Referral Spam in Google Analytics

One of the most important factors in online marketing strategies is being able to measure the results of your campaigns. Without this ability you have no idea whether your efforts are successfully drawing in a new audience to your website. Probably the best known and most widely used tool for this job is Google Analytics. For those who aren’t familiar with Google Analytics it is free service provided by Google to measure visitors to your website. Basically you set up an Analytics account, add some code to your website and the next day you are able to log in to your control panel and see how many visitors you had the previous day. It also provides lots of useful metrics on things like where your site visitors are coming from, which pages they visit before leaving, how long they stay on your site for and more.
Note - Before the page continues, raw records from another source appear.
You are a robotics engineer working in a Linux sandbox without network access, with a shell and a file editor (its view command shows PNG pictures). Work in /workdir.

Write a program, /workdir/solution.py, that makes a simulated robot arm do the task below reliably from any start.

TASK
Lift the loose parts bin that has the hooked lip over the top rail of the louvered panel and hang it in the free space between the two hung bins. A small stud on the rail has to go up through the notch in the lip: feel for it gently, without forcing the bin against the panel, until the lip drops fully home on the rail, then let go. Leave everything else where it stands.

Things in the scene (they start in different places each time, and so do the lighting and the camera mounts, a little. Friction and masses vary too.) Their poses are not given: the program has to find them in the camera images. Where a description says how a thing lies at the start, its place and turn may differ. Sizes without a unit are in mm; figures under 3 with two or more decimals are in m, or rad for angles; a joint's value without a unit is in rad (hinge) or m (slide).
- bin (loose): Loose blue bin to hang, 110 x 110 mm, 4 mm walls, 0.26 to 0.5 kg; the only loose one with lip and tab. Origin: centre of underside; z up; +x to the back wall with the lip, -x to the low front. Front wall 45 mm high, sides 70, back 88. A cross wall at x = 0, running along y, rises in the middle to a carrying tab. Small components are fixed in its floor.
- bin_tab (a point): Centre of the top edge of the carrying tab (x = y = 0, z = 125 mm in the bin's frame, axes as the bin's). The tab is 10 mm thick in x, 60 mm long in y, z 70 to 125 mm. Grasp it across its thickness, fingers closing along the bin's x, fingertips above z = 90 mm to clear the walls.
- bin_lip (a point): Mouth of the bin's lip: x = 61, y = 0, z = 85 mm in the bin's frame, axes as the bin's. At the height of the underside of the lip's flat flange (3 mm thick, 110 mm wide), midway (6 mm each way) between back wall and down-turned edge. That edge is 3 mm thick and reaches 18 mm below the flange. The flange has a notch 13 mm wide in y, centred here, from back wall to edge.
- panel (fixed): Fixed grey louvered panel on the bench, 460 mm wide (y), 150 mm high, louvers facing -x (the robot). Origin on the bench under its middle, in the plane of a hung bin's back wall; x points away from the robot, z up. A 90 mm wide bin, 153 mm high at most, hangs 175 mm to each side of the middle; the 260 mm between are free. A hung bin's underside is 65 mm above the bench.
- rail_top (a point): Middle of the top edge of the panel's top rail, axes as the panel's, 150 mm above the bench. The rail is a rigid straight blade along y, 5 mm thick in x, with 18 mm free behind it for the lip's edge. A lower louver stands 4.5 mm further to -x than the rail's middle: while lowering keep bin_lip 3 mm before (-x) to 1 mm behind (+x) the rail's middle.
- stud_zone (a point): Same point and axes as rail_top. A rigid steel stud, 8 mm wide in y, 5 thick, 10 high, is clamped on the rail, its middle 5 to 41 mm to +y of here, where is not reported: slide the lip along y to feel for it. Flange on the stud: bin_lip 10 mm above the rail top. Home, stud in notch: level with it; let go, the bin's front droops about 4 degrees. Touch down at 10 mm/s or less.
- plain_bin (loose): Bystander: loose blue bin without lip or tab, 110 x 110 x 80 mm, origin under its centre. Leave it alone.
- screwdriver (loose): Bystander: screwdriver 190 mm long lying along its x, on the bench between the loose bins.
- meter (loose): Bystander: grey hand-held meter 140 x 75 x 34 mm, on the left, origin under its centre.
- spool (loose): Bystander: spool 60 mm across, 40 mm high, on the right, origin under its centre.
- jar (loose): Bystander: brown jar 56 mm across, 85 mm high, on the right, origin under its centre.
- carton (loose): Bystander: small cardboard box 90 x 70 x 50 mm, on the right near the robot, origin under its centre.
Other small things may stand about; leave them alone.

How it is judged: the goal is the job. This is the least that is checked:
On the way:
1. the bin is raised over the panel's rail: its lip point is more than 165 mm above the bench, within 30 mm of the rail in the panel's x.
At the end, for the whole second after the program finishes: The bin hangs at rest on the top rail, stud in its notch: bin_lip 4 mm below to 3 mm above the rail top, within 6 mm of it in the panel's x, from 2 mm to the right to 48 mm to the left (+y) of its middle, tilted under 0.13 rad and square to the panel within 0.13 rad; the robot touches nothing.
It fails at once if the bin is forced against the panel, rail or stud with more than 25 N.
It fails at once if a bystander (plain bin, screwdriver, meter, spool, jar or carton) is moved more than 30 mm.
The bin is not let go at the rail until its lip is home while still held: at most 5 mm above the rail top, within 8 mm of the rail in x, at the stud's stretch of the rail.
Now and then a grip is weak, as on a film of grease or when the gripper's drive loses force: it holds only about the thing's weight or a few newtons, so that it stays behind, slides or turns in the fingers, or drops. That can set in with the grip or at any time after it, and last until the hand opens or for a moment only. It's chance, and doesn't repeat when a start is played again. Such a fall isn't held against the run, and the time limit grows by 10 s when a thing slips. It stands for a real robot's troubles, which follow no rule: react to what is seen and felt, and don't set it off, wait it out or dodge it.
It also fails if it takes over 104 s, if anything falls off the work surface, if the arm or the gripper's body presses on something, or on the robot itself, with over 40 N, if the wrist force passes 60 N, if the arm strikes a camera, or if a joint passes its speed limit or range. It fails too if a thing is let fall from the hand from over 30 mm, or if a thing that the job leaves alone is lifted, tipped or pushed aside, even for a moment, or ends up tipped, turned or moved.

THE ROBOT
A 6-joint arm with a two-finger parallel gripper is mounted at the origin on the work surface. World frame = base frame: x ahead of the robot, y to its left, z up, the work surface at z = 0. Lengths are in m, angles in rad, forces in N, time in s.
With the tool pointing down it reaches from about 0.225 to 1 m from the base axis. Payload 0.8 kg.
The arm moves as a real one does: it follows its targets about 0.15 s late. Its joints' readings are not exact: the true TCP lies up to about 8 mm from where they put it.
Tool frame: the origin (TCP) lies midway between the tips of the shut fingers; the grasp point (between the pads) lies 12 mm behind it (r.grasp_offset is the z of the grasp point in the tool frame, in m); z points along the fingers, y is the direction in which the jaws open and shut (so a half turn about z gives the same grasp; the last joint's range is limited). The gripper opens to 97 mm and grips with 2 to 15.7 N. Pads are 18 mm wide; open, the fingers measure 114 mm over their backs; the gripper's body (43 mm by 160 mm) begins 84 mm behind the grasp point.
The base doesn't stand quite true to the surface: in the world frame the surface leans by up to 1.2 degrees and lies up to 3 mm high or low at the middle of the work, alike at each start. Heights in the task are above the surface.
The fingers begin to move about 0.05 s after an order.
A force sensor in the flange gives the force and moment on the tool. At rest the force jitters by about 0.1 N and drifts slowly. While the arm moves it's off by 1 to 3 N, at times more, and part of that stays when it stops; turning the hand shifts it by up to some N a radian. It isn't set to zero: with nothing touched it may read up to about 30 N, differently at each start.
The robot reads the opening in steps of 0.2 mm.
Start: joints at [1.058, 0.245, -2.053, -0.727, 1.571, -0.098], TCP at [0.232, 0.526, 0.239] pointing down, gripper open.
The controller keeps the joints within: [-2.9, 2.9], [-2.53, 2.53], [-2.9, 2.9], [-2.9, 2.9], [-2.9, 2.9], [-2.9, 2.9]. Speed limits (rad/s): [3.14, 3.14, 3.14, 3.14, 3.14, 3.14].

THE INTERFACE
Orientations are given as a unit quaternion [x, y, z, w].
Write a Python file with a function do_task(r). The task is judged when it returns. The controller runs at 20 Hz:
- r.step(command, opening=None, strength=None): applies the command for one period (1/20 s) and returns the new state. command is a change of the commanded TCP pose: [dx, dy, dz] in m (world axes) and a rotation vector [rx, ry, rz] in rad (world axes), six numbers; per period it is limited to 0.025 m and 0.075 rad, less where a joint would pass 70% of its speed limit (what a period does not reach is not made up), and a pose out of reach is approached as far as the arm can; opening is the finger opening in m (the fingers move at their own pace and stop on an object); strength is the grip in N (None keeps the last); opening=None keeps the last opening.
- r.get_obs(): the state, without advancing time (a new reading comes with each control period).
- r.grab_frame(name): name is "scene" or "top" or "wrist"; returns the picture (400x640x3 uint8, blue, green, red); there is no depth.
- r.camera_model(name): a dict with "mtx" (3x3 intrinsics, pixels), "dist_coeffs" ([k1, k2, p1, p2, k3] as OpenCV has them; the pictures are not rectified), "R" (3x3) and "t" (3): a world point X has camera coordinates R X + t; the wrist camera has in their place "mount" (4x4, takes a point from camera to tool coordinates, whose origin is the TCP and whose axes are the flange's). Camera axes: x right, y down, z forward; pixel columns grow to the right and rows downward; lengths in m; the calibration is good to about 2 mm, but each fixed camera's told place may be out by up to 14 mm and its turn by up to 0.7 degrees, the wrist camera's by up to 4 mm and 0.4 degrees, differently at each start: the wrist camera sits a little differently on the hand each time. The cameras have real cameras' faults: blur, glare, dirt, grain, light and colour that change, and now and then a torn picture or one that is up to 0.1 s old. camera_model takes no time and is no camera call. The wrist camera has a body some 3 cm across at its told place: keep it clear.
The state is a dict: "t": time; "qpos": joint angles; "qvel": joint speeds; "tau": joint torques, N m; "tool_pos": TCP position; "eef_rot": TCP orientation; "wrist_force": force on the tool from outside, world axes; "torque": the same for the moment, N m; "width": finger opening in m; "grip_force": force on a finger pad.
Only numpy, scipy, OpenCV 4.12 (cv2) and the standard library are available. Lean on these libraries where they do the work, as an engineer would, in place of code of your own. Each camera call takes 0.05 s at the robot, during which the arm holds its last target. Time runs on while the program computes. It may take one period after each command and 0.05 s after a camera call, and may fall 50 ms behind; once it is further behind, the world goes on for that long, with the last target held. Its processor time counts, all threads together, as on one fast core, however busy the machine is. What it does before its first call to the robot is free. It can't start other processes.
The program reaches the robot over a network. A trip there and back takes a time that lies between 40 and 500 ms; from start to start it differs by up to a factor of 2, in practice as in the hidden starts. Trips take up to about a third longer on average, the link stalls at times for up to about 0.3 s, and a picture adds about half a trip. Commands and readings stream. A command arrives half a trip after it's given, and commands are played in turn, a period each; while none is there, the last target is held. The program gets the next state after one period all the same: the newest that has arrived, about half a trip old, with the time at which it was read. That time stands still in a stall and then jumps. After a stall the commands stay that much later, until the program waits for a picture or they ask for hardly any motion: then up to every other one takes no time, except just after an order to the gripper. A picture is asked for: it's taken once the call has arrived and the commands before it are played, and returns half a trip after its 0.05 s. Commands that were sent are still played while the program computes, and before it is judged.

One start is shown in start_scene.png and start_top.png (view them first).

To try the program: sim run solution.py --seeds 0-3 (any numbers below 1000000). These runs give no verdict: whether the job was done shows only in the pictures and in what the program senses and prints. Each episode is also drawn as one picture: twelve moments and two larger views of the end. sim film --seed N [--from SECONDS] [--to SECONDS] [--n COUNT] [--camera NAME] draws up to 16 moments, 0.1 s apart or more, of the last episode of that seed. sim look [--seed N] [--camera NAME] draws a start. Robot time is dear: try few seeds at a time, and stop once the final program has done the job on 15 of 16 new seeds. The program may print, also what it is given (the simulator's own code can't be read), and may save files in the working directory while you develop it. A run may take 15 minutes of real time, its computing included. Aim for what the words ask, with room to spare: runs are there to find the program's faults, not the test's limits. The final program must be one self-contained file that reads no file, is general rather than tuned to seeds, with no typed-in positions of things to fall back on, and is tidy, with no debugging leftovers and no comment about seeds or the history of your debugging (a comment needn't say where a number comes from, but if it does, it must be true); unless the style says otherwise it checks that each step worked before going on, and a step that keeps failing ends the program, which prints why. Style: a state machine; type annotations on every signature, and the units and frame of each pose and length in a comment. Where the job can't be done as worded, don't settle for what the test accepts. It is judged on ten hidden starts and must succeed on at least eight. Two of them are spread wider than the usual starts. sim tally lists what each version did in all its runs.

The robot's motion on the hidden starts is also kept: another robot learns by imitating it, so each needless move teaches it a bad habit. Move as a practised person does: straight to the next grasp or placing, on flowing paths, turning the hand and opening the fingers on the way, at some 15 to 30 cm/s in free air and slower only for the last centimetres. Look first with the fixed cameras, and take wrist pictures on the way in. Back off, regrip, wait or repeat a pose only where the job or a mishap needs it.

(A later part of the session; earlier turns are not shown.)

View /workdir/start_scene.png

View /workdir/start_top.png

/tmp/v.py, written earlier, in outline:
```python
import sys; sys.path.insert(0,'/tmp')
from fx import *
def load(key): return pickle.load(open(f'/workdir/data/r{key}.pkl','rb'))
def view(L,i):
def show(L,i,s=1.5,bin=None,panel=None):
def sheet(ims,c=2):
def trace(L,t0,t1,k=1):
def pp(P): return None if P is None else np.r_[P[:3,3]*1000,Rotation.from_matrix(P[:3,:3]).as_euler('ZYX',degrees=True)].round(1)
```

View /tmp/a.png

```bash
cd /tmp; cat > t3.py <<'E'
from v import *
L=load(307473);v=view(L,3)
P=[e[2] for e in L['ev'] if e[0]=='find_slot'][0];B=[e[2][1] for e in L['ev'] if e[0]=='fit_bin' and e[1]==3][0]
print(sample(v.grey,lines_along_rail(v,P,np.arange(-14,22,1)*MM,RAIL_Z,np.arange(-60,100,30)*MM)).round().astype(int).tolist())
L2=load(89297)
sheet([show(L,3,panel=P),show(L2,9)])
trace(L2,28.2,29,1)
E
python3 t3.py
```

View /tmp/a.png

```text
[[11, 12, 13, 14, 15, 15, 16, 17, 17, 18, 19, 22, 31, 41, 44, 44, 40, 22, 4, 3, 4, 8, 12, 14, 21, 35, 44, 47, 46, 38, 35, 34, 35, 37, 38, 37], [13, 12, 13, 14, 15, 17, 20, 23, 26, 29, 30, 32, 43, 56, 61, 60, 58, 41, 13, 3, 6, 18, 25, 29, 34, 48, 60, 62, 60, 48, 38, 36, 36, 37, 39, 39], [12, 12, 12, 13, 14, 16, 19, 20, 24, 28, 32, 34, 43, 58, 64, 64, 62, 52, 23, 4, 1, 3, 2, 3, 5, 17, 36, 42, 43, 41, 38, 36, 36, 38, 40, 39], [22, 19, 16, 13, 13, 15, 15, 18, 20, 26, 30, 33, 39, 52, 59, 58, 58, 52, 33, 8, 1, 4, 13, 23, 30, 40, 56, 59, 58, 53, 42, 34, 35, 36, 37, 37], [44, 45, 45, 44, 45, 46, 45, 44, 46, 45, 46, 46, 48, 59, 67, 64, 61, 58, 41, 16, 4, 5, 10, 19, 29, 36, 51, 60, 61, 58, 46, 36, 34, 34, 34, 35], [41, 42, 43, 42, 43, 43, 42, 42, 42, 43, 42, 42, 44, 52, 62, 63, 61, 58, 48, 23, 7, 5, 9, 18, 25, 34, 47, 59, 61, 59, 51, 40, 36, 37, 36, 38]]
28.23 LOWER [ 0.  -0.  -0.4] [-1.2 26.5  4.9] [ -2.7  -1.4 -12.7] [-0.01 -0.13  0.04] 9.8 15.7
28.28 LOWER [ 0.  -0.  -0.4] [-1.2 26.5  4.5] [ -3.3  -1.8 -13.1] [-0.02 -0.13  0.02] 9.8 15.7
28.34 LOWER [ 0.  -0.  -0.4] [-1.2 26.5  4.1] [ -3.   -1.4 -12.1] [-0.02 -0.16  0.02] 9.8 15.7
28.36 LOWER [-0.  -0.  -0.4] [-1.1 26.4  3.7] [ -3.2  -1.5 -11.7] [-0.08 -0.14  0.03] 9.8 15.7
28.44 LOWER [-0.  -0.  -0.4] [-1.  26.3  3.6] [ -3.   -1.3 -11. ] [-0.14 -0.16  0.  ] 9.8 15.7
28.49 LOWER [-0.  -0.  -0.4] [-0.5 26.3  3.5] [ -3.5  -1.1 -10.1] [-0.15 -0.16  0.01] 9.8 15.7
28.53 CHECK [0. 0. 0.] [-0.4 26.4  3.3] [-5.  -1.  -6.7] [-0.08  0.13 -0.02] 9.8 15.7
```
Lately however there has been a bit of a set back. Over the last year there has been a continued rise in referral spam. This is the practice of bots visiting your site with the intention of being recognised by Google Analytics as a Referral visitor. As you can see in the image below, when you are viewing your website referral traffic you are shown the URL of where your visitors are coming from.

 

Google-Analytics-1

 

If you are unfamiliar with Referral spam then your natural reaction is to look at the web page that is redirecting traffic to you to find out how it works. At this point I’m not sure what the Spammers thinking is. Are you supposed to be so blown away by their clever ruse that you immediately sign up for their services? I would assume that most people were more likely to think “Hmm, these guys look dodgy. I’ not going to touch them with a barge pole.” Nevertheless it must work for some people and as it is very cheap for the spammers to do then a fraction of a percentage convert then it is worth them continuing with this strategy.

So how can we deal with these annoying bots? One thing you can do is go through the process of setting up a filter for the offending domain name. However new referral spam is created so often that you are likely to find yourself carrying out this Sisyphean task on a daily basis.

A quick fix is to look at your traffic in the Acquisitions Overview as seen in the image below and simply ignore the referral data.

 

Google-Analytics-2

 

Unless of course you are expecting a lot of referral traffic in which case you’ll have to enter that specific section and ignore the obvious spammy titles such as traffic2money.com and seobuttons.com. After all if you are running a campaign from which you are expecting referral traffic then you’re probably going to know the website that it’s going to be coming from.

However these solutions are of course not ideal. Unfortunately Google is currently powerless to stop referral spam at the root but hopefully this will change in the near future.